Why wouldn’t Swansea ask for £50million?!

Alex Caple
Contributor

Everton and Leicester have both reportedly had £40m bids rejected for Swansea’s Gylfi Sigurdsson, a fee that most already found extravagant.  Indeed, both clubs must have been slightly taken aback when told that Swansea want £50m.

£50m would put Sigurdsson higher on the list than Lacazette (£45m), Bernardo Silva (£42m), Salah (£36m), Tolisso (£35m) – all highly sort after players, playing for teams competing for top honours. Only Romelu Lukaku has moved for more than £50m this summer.

So why is Gylfi Sigurdsson, a player who battled relegation last season, commanding such a fee? Because the team asking for it need him more than the money.

Of all the players mentioned, their teams will replace them. Lyon immediately went out and signed Bertrand Traore and Mariano Diaz to replace Tolisso and Lacazette, with players like Nabil Fekir and Memphis Depay already in their squad. Monaco, champions of France, wasted no time in replacing Bernardo Silva with the very highly-rated Youri Tielemans for £22m. They sold those players, as key as they were, knowing they would replace them – everyone would be rightfully surprised if those were the only replacements, too.

Swansea don’t have this luxury; tThey survived relegation by the skin of their teeth last season, relying on Paul Clement to turn them around after the disastrous reign of Bob Bradley. Even then, he nearly failed in that goal. They’re not a team on the up, they’re not a team that present an exciting prospect to players, and they most certainly don’t have the squad to fill any void left by losing their best player.

And Sigurdsson isn’t just their best player: he’s their playmaker, the player they rely on to make nearly everything happen. Yes, Sigurdsson isn’t on the level of any of the previously mentioned players, you could argue that he’s not even particularly close, and in terms of individual value for money, there is much better priced talent out there.

But if you give Sigurdsson a value of, say, £30m (which is still probably generous when considered purely on talent), and Swansea sold him to Leicester, or Everton, or whoever else would be interested in that price, what would they do with that money? You’d be asking a team who battled relegation to find a player who can fill the enormous void left by their star man, and to do it for £30m. £30m to find someone who can make a Premier League side tick, who can be relied upon, who can be creative, score goals, win top flight games – and for him to do it immediately.

If that player existed (and we haven’t even taken potential wages into account) and was attainable, why aren’t Everton and Leicester looking at him? Why even bother with Sigurdsson if that player is better or available for less? Because finding that player is incredibly difficult, and would be far, far riskier than Sigurdsson. And that risk is so much greater for Swansea.

Monaco sold one of their best players this summer in Bernardo Silva. They did it as the champions of France, knowing it will likely weaken them. Now, instead of a player who made the Ligue 1 Team of the Year and shone in the Champions League, they’ve taken a chance on a 20-year-old from Anderlecht who has a lot to prove.

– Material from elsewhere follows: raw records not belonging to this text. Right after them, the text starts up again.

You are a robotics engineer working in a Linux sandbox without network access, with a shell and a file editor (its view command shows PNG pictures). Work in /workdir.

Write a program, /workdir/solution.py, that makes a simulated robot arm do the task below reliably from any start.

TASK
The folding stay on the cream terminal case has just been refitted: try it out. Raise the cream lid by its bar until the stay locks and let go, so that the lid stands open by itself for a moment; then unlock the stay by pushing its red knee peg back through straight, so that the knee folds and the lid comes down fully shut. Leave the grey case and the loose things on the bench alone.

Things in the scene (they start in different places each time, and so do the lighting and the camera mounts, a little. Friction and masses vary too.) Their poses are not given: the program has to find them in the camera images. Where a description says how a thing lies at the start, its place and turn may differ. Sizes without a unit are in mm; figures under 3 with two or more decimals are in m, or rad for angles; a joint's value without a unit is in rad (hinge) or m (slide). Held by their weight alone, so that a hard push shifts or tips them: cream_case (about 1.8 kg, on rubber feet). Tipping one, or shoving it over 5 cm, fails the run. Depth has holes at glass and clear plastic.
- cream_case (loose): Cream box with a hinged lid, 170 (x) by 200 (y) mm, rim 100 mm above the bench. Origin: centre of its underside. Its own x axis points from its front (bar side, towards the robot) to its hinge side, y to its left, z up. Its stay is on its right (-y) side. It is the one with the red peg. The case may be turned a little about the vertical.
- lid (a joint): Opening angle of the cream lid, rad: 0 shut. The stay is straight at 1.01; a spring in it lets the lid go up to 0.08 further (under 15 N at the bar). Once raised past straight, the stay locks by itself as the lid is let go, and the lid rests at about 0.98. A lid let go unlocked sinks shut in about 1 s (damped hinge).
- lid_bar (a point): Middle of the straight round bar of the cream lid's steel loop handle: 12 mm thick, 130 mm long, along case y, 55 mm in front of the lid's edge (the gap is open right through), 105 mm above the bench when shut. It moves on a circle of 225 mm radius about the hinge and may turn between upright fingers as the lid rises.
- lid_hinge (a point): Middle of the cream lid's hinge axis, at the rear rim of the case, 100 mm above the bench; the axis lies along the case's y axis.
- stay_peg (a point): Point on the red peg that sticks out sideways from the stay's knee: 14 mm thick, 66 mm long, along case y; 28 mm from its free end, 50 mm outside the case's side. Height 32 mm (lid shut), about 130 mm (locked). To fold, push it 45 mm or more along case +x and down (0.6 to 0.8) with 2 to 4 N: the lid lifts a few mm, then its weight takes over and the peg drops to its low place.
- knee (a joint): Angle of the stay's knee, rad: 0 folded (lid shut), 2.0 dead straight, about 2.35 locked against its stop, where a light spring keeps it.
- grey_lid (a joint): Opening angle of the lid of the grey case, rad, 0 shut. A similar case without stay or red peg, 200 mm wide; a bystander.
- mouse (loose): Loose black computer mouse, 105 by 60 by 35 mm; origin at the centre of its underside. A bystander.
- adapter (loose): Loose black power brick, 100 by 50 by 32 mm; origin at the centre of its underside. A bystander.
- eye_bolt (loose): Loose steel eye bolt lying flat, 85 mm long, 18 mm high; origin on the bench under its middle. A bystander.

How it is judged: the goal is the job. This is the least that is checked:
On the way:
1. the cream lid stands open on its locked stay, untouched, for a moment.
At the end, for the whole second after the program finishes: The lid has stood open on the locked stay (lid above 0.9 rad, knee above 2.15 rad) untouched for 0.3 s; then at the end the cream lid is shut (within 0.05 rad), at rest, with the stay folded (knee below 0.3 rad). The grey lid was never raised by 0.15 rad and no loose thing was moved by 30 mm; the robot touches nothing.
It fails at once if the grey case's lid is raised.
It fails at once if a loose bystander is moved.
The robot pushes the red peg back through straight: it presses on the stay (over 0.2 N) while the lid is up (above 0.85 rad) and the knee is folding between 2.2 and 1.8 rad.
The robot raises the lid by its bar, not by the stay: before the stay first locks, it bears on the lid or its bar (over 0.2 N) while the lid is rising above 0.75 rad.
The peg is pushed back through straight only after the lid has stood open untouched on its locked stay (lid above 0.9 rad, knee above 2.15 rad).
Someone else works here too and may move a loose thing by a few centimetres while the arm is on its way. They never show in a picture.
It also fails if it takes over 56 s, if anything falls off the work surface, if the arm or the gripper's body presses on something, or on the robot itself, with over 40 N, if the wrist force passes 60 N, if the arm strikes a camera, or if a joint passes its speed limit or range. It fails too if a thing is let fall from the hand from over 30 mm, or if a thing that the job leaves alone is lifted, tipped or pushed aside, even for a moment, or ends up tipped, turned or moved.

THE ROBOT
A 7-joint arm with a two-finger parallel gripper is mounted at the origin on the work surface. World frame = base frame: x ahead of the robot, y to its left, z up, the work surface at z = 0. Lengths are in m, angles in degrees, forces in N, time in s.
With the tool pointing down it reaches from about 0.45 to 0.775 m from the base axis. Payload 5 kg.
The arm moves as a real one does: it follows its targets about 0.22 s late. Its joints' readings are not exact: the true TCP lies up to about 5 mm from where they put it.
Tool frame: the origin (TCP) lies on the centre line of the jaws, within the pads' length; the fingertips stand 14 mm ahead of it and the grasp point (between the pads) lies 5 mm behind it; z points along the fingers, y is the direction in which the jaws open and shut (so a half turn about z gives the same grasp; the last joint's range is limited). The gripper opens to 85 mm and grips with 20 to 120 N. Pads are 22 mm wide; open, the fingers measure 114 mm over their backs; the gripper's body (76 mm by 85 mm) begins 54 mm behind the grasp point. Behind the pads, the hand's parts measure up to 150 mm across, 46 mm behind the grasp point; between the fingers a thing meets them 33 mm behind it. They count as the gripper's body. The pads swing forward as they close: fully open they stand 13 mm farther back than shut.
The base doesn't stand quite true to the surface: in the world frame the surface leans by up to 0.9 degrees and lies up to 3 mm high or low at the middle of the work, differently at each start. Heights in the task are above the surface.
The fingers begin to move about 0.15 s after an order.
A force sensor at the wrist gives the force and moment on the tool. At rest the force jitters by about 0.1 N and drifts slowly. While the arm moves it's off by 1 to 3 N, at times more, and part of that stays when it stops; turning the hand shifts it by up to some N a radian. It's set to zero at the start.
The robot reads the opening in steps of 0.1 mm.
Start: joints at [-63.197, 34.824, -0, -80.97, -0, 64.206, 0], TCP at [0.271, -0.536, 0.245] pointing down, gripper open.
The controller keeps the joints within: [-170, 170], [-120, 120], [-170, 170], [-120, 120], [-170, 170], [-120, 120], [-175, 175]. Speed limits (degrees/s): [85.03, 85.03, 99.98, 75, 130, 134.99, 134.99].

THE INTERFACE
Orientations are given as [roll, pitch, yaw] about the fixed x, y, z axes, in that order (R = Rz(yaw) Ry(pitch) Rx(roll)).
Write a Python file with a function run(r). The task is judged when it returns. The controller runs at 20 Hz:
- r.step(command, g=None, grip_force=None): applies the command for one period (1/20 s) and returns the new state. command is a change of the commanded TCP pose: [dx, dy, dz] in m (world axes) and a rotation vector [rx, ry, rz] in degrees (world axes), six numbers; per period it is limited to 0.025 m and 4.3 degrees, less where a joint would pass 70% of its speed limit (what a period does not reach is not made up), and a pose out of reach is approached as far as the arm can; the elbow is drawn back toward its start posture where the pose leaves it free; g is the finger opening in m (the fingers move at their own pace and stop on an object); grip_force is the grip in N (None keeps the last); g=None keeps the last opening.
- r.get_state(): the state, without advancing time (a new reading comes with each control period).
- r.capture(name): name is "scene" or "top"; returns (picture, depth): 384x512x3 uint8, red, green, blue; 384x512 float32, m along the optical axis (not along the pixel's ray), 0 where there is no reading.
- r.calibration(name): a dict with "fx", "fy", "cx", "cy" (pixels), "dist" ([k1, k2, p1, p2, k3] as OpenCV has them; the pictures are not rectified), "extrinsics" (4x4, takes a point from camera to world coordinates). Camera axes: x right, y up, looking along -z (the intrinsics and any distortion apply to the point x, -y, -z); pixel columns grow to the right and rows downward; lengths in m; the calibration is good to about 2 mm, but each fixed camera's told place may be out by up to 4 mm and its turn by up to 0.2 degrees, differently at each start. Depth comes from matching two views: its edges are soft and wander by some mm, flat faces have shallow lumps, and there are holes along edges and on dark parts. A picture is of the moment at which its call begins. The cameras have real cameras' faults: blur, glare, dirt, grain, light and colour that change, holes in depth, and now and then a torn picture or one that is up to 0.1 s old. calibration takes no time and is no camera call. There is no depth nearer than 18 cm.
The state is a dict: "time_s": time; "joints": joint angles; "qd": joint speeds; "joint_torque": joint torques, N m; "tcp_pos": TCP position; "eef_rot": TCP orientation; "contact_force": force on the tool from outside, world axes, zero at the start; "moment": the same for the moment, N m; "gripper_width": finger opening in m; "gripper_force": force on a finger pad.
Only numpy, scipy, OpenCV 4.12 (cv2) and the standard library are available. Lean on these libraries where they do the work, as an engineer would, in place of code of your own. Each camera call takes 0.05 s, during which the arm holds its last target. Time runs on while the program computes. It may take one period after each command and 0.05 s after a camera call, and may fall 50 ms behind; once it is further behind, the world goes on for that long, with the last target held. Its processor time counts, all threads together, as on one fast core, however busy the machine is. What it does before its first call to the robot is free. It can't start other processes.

Monaco, however, are going into the new season knowing that they’ll likely finish lower than they did last year (even if PSG have been remarkably quiet so far this summer). The risk in selling Bernardo Silva is that the principality may drop as low as third next year, with fourth being disappointing, and fifth being somewhat of a disaster. They took this risk, though, feeling they had to.

Swansea will be taking a similar risk if they sell Sigurdsson. Only they’ll be selling someone who is even more key to them, even if he’s not as good, and doing worse next season for Swansea could mean relegation to the Championship. You’d go as far to say that it probably would mean that. If that happens, and Sigurdsson left for £30, 40, 50 million, the club and their fans won’t find much satisfaction in looking back and thinking “that was a brilliant business deal though”. For one thing, it wouldn’t be – they’d actually be down money. Aston Villa were kept up in 2015 by Christian Benteke’s goals, and the £32m they got for him didn’t count for much when they were relegated the next season.

That’s what the Premier League has done, and fans can laugh at it all they want, but the TV money involved means players are naturally more valuable. Players at the bottom of the league may even be more valuable than teams higher up, as bizarre a concept as that should be.

Southampton have sold player after player, consistently losing their best and not changing much. They sell their players safe in the knowledge that a worse season means bottom half at the absolute worst, and likely not even that. Sadio Mane is a better player than Gylfi Sigurdsson for instance, but his value to Southampton was nowhere near what the Icelandic’s is to Swansea.

£50m seems to be the sweet spot for Swansea – the price that they’ve decided brings them enough to properly improve their side without Sigurdsson being in it. Llorente looks likely to move too, however, and that’s possibly played a part, too.

Replacing their attack, an attack that saved them last year, is an incredibly difficult task, and an unbelievably risky one. If it wasn’t for the player power that exists in the game these days, it’s hard to believe that the Welsh side would even consider selling either, but they likely have no choice. It’s an enormous summer for Swansea City Football Club, and they’ll want everything they can get to help.